L’oral est donc associé à un enjeu de performance intellectuelle. Si on le rate, c’est la double peine : on est ( bêtes + nul ) à l’oral. Autant dire qu’à ce tarif, on laisse un tas de gens sur le bord de la route du « viens parler devant un public, c’est cool ».

Cette éducation a bien sûr, plus tard, un impact dans nos prises de parole professionnelles : l’enjeu est alors basé sur le sens du message et non sur la transmission de celui-ci. La performance est celle de l’intellect, du message structuré, complet, précis. Un doux mélange d’expertise et d’efficacité dans lequel l’orateur et ses affects ont peu de place. Or on sait depuis les années 60 que 55 % d’un message transmis à l’oral est perçu par le canal non-verbal des interlocuteurs. Autrement dit : nous sommes beaucoup plus sensibles au corps et aux émotions qui rejaillissent d’une prise de parole qu’au message intrinsèque. Les Nord-Américains ont cette donnée fortement ancrée dans leur culture. Ils appellent cela le story-telling.

Le story-telling, ce n’est pas sale ! On le précise, parce que cela raisonne comme un piège de communiquant-marketing plus flagrant qu’une promo en tête de gondole. Le storytelling (littéralement, « raconter une histoire ») , c’est simplement une façon,de mettre de soi dans une prise de parole en public, d’être plus authentique et, par conséquent, plus naturel et plus impactant.
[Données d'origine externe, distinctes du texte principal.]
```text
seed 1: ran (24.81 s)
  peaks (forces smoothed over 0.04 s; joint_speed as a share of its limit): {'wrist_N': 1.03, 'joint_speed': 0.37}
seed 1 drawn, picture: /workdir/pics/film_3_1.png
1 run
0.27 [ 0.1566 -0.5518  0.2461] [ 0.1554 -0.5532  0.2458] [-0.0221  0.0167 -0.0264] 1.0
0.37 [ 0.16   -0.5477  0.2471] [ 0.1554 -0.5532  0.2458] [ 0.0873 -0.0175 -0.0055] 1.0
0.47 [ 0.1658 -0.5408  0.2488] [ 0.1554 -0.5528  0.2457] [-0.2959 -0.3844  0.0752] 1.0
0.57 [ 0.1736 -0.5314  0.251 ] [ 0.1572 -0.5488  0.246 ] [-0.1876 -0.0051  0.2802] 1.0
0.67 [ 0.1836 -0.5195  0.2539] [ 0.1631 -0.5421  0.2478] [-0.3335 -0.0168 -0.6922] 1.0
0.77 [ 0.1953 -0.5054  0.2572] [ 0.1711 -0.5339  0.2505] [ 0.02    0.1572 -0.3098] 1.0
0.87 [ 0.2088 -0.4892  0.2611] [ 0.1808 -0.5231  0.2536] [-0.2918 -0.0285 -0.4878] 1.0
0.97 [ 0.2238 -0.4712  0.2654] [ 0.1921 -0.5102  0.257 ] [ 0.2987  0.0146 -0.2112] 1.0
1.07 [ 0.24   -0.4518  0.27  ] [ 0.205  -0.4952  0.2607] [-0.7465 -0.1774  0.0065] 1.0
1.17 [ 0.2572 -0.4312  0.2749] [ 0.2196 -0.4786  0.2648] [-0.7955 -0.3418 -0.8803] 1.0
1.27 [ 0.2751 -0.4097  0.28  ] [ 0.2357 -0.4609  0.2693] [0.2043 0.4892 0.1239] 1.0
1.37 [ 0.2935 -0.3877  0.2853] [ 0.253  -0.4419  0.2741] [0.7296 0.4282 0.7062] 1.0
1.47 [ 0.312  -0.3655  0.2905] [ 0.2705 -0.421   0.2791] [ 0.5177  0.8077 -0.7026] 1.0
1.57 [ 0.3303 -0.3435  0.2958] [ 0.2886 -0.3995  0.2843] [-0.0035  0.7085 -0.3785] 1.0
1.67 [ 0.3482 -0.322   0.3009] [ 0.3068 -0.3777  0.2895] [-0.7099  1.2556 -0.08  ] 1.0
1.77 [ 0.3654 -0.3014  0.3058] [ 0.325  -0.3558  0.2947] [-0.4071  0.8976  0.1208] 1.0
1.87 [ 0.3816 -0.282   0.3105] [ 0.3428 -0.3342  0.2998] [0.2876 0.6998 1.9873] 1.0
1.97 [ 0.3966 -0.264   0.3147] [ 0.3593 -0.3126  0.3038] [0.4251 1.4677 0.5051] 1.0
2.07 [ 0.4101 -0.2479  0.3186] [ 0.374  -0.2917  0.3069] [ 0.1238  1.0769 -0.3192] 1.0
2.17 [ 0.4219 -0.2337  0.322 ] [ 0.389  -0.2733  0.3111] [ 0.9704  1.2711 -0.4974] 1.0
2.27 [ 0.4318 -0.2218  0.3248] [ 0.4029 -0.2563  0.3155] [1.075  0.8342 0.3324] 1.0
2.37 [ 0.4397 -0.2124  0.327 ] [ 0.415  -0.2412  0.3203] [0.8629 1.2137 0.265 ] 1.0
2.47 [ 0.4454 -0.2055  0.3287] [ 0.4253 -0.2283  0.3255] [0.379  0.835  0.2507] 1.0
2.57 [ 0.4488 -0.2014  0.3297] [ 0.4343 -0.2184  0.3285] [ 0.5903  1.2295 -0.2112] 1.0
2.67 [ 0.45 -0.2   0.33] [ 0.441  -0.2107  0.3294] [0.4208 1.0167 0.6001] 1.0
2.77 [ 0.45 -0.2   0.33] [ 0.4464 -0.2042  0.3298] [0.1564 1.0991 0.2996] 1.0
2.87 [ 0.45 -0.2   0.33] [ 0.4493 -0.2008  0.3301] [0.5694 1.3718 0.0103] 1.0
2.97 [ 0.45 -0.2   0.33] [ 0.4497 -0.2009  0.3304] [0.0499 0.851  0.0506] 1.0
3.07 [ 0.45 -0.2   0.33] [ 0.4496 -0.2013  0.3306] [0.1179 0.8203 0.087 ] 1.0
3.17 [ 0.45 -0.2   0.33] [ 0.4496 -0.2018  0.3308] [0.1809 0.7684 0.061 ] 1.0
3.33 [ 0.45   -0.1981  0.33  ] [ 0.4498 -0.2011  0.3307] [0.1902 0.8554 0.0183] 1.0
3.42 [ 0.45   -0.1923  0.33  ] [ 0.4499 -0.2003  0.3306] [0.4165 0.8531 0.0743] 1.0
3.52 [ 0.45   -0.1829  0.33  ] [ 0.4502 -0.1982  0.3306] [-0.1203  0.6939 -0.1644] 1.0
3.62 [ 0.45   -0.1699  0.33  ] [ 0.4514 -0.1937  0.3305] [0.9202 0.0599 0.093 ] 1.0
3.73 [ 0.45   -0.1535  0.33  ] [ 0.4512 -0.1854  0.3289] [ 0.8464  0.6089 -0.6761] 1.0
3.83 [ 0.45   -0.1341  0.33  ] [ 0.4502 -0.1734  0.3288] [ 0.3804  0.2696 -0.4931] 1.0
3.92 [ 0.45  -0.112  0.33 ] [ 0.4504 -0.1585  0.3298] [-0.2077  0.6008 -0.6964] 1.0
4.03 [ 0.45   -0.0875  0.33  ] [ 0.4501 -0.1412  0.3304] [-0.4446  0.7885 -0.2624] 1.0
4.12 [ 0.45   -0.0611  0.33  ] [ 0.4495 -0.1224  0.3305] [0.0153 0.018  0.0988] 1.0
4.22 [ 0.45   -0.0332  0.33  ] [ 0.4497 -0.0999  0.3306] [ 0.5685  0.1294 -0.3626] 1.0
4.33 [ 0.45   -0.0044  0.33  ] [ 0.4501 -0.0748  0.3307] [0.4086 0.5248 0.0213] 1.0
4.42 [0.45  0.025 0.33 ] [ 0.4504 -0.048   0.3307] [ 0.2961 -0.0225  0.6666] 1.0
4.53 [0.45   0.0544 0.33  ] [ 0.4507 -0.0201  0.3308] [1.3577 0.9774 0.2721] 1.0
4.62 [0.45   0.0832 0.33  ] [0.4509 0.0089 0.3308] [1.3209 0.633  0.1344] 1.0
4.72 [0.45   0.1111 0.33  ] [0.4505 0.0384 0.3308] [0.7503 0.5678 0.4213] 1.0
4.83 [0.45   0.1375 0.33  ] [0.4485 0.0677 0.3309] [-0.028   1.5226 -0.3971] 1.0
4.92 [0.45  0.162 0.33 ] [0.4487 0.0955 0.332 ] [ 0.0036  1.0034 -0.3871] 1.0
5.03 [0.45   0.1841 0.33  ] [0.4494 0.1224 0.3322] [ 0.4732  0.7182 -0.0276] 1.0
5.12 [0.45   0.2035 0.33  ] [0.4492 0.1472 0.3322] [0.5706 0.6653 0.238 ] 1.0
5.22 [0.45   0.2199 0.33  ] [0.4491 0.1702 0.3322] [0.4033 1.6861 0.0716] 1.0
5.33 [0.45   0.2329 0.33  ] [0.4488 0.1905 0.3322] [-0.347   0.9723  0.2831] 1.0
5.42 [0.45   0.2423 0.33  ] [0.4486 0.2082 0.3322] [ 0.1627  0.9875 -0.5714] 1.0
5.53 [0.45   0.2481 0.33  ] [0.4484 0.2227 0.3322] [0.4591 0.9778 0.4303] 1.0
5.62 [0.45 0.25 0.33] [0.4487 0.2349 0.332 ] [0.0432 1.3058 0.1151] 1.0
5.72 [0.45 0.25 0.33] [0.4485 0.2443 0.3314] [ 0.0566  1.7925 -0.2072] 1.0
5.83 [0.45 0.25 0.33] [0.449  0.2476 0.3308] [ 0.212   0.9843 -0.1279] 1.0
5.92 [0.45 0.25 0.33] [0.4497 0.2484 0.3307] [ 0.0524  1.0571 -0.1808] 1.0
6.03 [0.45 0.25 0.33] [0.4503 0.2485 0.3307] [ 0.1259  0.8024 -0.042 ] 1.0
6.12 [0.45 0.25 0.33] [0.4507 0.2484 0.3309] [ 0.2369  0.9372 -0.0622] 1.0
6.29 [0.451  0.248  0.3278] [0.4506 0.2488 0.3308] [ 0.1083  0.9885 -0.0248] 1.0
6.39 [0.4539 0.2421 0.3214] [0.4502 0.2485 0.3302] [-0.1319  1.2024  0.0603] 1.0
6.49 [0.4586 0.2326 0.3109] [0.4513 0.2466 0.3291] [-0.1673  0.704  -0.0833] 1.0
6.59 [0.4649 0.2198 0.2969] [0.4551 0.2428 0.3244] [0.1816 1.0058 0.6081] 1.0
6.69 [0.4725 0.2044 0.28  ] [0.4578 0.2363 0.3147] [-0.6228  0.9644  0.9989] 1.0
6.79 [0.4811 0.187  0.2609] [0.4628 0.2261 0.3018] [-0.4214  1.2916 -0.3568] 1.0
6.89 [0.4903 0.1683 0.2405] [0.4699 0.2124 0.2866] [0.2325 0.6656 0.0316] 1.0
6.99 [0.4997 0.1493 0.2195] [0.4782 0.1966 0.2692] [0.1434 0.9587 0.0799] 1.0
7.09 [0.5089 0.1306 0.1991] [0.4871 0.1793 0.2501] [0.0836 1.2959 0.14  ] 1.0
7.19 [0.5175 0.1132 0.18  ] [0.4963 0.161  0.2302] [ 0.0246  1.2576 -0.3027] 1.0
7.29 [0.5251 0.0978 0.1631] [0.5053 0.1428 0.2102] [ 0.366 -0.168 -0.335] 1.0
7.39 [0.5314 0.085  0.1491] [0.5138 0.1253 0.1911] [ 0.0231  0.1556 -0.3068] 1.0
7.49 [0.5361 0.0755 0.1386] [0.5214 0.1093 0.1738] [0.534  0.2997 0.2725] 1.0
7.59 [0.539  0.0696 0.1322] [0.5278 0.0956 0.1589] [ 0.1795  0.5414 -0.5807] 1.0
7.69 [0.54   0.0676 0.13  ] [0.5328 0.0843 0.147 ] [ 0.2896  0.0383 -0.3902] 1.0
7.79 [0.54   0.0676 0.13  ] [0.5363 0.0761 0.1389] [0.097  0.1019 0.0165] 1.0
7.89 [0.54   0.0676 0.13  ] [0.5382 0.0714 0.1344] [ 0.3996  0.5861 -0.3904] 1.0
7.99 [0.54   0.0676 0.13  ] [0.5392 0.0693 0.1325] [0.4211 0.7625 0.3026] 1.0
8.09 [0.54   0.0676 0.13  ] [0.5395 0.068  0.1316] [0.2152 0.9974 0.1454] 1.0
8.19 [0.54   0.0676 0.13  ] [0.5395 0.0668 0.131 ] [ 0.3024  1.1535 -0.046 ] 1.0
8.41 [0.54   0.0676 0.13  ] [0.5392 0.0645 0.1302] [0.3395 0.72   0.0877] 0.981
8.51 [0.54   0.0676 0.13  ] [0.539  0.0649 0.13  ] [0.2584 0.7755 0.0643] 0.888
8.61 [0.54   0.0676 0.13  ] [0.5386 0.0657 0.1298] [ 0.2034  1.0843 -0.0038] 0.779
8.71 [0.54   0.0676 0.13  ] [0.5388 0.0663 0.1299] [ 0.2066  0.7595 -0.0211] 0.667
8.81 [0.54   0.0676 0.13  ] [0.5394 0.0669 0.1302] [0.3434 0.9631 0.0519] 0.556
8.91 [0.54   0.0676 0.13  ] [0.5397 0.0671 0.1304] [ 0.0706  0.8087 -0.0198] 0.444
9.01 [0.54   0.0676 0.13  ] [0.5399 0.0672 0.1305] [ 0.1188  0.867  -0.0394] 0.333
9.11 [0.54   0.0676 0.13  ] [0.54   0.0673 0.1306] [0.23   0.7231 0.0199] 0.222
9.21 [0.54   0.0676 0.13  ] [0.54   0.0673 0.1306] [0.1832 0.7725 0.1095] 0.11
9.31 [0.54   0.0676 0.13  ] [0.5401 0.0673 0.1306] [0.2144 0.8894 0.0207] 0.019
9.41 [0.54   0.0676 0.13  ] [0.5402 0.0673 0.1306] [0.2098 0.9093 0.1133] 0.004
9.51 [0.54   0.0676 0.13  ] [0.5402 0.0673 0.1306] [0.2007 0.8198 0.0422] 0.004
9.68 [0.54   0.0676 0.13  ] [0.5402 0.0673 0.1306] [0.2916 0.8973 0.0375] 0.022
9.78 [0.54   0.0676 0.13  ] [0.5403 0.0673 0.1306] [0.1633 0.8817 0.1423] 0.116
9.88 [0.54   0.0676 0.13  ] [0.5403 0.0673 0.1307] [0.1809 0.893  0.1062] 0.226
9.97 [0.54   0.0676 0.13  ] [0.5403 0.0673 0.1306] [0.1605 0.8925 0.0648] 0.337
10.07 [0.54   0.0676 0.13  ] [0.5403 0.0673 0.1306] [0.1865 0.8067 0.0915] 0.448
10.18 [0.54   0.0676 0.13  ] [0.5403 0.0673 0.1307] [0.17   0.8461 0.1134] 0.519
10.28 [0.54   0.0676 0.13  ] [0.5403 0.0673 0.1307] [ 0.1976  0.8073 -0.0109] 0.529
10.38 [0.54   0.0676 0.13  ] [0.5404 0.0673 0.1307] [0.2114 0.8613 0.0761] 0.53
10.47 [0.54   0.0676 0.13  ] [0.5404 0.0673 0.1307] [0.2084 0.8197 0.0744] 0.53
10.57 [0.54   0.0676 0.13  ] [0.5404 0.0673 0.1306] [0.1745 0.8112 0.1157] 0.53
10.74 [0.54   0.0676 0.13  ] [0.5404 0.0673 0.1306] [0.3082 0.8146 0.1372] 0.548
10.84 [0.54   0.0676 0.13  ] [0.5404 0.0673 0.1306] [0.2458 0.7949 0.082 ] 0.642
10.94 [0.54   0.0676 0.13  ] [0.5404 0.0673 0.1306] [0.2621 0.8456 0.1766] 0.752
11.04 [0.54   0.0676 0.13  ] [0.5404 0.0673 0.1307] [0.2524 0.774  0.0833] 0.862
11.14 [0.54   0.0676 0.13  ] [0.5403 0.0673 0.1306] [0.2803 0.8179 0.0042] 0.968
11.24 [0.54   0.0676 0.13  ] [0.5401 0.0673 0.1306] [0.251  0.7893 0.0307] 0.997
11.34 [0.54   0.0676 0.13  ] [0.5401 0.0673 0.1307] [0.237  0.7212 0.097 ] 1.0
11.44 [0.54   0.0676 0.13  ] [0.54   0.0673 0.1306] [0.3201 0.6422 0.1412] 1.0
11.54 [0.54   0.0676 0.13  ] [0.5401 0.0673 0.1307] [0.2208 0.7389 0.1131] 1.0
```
Le modèle américain est le plus caricatural : pensez aux discours de Barak Obama dans lesquels il mentionnait régulièrement sa femme, ses filles, ses origines. Ou encore, aux TedX où des hommes et des femmes narrent sans problème leurs histoires de vie chaotiques.

Sans en arriver à raconter sa dernière scène de ménage conjugal en plein milieu d’un power point, la culture américaine du story-telling peut nous aiguiller.

L’écueil de notre culture de l’excellence réside dans le fait qu’elle place l’enjeu de la prise de parole en public au mauvais endroit. C’est ainsi que s’installe une certaine habitude, voir un certain fatalisme français, à se retrouver en train de bailler lors d’une réunion, d’une conférence, ou d’un séminaire.

Et pourtant, il est facile ( si si on vous le promet), sans pour autant renier sa culture, de remplacer cet enjeu culturel de « l’excellence intellectuelle » par celui de « la transmission d’un message à sa sauce ». Et franchement, ça rend l’exercice de parole moins morbide.

Last but not least de cette to-do-list des obstacles culturels : la confiance en soi. Qui est la personne en France qui a un jour affirmé : « avoir confiance en soi et le montrer, c’est mal » ? Merci de le dénoncer si vous le connaissez, parce qu’aujourd’hui on est sûrement plus de 50 millions à payer les pots cassés de cette pensée.

En fait, personne ne l’a affirmé. C’est juste latent, diffus. Et l’exercice de la prise de parole en public catalyse cette injonction paradoxale, qui plus est implicite. Sympa. On ne fait pas l’apologie de l’assurance à tout prix, mais notre culture ne valorise pas la confiance en soi. En revanche, on DOIT être un orateur hors pair. Cherchez l’erreur !?

Conclusion

Le modèle américain nous montre qu’une éducation tournée vers la valorisation de soi est une clé pour une prise de parole assumée. C’est l’individu qui est au centre. Ce qu’il raconte passe par ce qu’il est. Pas par son talent, ni par son travail ou son projet. Mais par lui, ex-nihilo. Évidemment, cette posture nécessite un minimum de confiance en soi et une petite bataille pour vaincre notre pudeur à la française, parfois si touchante.

Mais lorsqu’il s’agit de parler en public, notre rôle n’est pas de vous donner un super-pouvoir dont vous seriez jusqu’ici dépourvu, mais de vous permettre de vous exprimer de façon authentique et à votre manière, tout en vous adaptant au contexte et à l’audience…

… Ah l’adaptation… Celle qui nécessite l’ouverture vers le public et l’écoute de l’orateur… Un autre volet de ce sujet passionnant que nous développerons dans un prochain article sur l’interaction lors de la prise de parole en public.

1On n’aime pas du tout l’adjectif « normal », parce qu’à part un programme de sèche-linge, on ne sait pas trop à quoi il correspond. Mais nous aussi nous avons nos incohérences.